Sarah McLachlan isn’t up for remounting her ground-breaking 1990s all-female music festival but told the sold-out audience at Toronto’s Roy Thomson Hall yesterday for the world premiere of the documentary Lilith Fair: Building A Mystery that she would happily be on the bill if someone else took up the mantle.
During the post-screening Q&A, in which the multi-platinum singer-songwriter was joined by director Ally Pankiw, co-producer Dan Levy and executive producer Cassidy Hartmann, Toronto International Film Festival (TIFF) CEO Cameron Bailey asked her, “If Lilith were to exist today, what do you think it would look and feel like?”
“That’s a really hard question to answer. And I do get that almost every day, including, ‘Can you please bring this back?’ When I sat there and watched this film on the big screen, I want to bring it back,” McLachlan said.
While her comment was met with prolonged claps and cheers, from the audience that included original Lilith Fair performers Joan Osbourne, Paula Cole, and writer Jessica Hopper, whose 2019 Vanity Fair article, with Sasha Geffen and Jenn Pelly, Building A Mystery: An Oral History of Lilith Fair, inspired the film, McLachlan added that in today’s climate, “I do think it needs a reinvention of sorts, but if something like this were to exist, it would need to be championed by a young artist, someone of today, like an Olivia Rodrigo.”

“That being said,” McLachlan continued, “artists are doing their own versions of Lilith. Taylor Swift has women open up for her consistently. Brandi Carlile is a massive champion of women. This is happening. The reverberations are continuing on. Do we need more of this? Do we need more women supporting women? Do we need the general idea of ‘we all need each other, and we should be lifting each other up instead of tearing each other down?’ Yeah, we need more of that,” she continued, as the claps got louder.

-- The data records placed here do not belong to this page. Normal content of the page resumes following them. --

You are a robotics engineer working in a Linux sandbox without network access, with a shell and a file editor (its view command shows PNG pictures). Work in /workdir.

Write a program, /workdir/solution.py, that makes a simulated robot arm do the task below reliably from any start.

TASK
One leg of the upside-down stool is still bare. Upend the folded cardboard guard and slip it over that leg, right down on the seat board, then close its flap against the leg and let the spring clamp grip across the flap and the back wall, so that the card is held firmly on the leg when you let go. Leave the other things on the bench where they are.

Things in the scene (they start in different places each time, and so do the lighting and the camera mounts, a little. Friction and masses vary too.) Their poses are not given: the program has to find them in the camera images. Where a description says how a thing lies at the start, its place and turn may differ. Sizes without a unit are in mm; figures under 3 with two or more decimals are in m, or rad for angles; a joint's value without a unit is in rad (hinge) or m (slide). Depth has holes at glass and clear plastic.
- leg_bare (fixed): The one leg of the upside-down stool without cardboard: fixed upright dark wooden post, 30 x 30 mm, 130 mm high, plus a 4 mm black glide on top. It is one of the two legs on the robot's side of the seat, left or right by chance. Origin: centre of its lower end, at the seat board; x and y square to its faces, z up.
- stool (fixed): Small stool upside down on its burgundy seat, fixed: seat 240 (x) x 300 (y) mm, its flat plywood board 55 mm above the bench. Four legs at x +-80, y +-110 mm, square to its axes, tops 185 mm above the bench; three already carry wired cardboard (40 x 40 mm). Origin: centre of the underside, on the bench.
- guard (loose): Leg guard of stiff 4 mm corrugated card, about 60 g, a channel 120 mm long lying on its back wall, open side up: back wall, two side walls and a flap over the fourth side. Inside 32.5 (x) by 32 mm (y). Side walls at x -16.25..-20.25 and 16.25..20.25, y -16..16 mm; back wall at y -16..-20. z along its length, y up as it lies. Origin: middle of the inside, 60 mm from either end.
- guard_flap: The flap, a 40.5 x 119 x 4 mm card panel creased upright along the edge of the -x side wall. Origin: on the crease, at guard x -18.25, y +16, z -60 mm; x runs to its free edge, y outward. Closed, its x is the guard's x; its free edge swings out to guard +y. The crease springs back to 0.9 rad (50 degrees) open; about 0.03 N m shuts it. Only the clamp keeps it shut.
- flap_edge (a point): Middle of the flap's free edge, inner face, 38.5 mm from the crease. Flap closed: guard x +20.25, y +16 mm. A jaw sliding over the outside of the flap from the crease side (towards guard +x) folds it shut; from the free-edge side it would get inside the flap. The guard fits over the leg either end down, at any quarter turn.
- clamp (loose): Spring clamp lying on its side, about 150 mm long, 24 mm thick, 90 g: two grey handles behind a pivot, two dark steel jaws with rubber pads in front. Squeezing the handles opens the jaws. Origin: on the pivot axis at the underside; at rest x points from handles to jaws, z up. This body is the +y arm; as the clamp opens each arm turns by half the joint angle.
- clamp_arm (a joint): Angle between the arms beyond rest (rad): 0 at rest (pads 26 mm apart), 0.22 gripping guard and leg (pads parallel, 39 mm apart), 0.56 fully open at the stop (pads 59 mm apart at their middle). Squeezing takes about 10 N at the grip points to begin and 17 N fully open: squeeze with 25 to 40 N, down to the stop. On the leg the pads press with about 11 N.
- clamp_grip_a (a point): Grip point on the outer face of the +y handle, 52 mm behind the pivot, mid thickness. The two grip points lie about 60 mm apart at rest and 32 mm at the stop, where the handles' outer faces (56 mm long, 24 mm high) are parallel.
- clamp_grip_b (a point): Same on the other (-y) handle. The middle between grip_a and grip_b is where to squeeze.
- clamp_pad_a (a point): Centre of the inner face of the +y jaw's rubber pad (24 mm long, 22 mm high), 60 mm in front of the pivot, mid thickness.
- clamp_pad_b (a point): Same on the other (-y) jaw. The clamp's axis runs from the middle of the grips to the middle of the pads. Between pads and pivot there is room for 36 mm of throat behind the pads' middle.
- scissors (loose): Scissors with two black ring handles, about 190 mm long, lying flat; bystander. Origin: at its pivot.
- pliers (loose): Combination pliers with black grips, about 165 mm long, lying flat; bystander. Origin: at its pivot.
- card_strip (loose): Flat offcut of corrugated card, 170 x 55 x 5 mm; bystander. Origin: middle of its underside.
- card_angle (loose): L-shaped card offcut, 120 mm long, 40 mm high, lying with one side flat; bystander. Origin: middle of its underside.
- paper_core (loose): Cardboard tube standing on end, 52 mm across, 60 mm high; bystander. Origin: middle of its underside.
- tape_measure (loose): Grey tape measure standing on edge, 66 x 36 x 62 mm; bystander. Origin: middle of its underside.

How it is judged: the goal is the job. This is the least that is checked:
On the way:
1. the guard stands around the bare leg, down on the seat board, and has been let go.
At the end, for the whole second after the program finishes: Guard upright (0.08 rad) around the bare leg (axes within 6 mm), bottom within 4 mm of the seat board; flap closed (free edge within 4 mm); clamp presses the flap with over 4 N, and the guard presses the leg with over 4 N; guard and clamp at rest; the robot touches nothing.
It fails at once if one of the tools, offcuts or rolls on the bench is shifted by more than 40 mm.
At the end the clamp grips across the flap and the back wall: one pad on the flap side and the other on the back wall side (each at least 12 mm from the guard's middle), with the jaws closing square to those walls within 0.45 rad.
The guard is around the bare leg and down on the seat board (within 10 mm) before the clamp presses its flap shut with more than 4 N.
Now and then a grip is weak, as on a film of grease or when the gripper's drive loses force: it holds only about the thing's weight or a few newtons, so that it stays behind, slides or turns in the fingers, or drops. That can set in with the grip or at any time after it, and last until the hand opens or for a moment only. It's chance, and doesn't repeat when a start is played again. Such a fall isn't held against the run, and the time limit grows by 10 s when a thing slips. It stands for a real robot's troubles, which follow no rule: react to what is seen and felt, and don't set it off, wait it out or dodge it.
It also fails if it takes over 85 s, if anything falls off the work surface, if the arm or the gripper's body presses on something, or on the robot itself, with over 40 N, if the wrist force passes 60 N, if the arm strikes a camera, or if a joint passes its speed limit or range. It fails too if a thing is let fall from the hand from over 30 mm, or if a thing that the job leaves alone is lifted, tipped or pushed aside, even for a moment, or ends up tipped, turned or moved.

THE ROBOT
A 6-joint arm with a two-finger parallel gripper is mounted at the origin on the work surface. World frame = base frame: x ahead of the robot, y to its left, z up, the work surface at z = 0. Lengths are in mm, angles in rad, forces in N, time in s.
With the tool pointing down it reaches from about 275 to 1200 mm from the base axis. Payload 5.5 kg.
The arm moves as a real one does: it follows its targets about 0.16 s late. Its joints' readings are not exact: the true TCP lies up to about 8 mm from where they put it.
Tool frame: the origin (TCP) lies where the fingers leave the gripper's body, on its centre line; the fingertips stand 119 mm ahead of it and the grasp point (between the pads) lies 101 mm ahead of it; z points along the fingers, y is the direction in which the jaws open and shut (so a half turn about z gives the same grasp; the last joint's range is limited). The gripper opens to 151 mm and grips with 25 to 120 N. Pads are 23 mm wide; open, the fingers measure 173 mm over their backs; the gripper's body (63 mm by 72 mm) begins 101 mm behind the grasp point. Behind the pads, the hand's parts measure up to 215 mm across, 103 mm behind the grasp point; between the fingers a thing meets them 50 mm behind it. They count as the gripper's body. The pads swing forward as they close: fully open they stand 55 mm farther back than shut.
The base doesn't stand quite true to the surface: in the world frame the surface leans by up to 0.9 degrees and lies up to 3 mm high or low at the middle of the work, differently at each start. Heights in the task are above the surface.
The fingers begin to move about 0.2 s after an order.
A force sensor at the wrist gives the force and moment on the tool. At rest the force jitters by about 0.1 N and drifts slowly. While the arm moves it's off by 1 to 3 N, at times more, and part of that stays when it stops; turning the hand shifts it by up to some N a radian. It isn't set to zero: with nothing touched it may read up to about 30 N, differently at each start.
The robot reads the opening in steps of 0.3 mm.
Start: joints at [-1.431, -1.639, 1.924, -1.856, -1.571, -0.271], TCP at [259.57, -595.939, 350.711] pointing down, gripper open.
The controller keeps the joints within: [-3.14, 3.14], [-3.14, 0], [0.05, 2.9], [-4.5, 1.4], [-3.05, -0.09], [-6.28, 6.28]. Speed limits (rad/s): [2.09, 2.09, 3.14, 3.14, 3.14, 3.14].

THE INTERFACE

Rodrigo, 22, appears in the film, as well as Brandi Carlil, 44, who attended Lilith Fair as a kid and was profoundly inspired by what she experienced. Original Lilith Fair performers Bonnie Raitt, Sheryl Crow, Erykah Badu, Paula Cole, Jewel, Mýa, Natalie Merchant, Indigo Girls and Emmylou Harris are also interviewed in the doc, sharing their memories of the bonding and support they felt at the festival. It is intermixed with never-before-seen archival footage from the tours and shows how everyone involved pushed that boulder up the hill to make it happen. Incredulously, it’s revealed in the doc that they couldn’t get a water sponsorship because the corporation was focused on the male demographic
“I’m 57. I’m tired,” McLachlan continued, laughing. “And I don’t know if I’d have the bandwidth to do something like that again. It was all-encompassing. It was three years of Lilith, and I was young, and I was so exhausted at the end of it. It took over every piece of my life, and I’m so glad it did, but I’m not sure I could do that again. I’d love to be part of it. If someone else wants to take it forward.”
McLachlan — whose 10th studio album, Better Broken, her first in a decade, drops Sept. 19 — created Lilith Fair in the late ‘90s after the enormous success of 1993’s Fumbling Towards Ecstasy.
The male-dominated industry and media frequently pitted women artists against each other, made vulgar comments about their appearance, and believed the public would not support a bill featuring more than one female act. Radio programmers would not play two female artists back to back, believing listeners would change the channel. With support from her then managers and agent — Terry McBride, Dan Fraser and Marty Diamond, all interviewed in the doc — she proved them wrong. Lilith Fair made millions of dollars during its run from 1997 to 1999, and its return in 2010.
“I’ve been doing a lot of unlearning in my adult life and in my adult career of trying to undo what we were taught to think of ourselves as young women and as gay people in the 90s. That really stays with you and haunts you. You have to do a lot of active work to undo that learning. This [film] felt like a really cool opportunity to continue that work and look at that time period.” Pankiw said.
“It’s unfortunately a very timely doc because we’re in a moment of contraction in pop culture. We’re losing financing and funding all over the place to uplift diverse voices and women’s voices and stories. It felt like a way to potentially do something in a moment in our industry that we can feel a little bit proud of.”
At the end of the Q&A, Levy said he feels the documentary can inspire not just the next generation of young artists, but anyone wanting to break down barriers or try something that has not been done.
“There’s a big conversation about ‘just give people what they want,’ but the truth is people don’t know what they want. You have to give them something new and allow them to build the bridge between what they don’t know and what they want.
“I feel like what Lilith did, and what I hope people take away from this documentary, is this idea that if you’re being told no, but you feel something in your gut that is not right, you want to override the system, try it, because look what could happen.”
Lilith Fair: Building A Mystery can be seen in Canada starting Sept. 17, on CBC and CBC Gem, and Sept. 21 in the U.S. on Hulu and Disney+, and internationally on Disney+.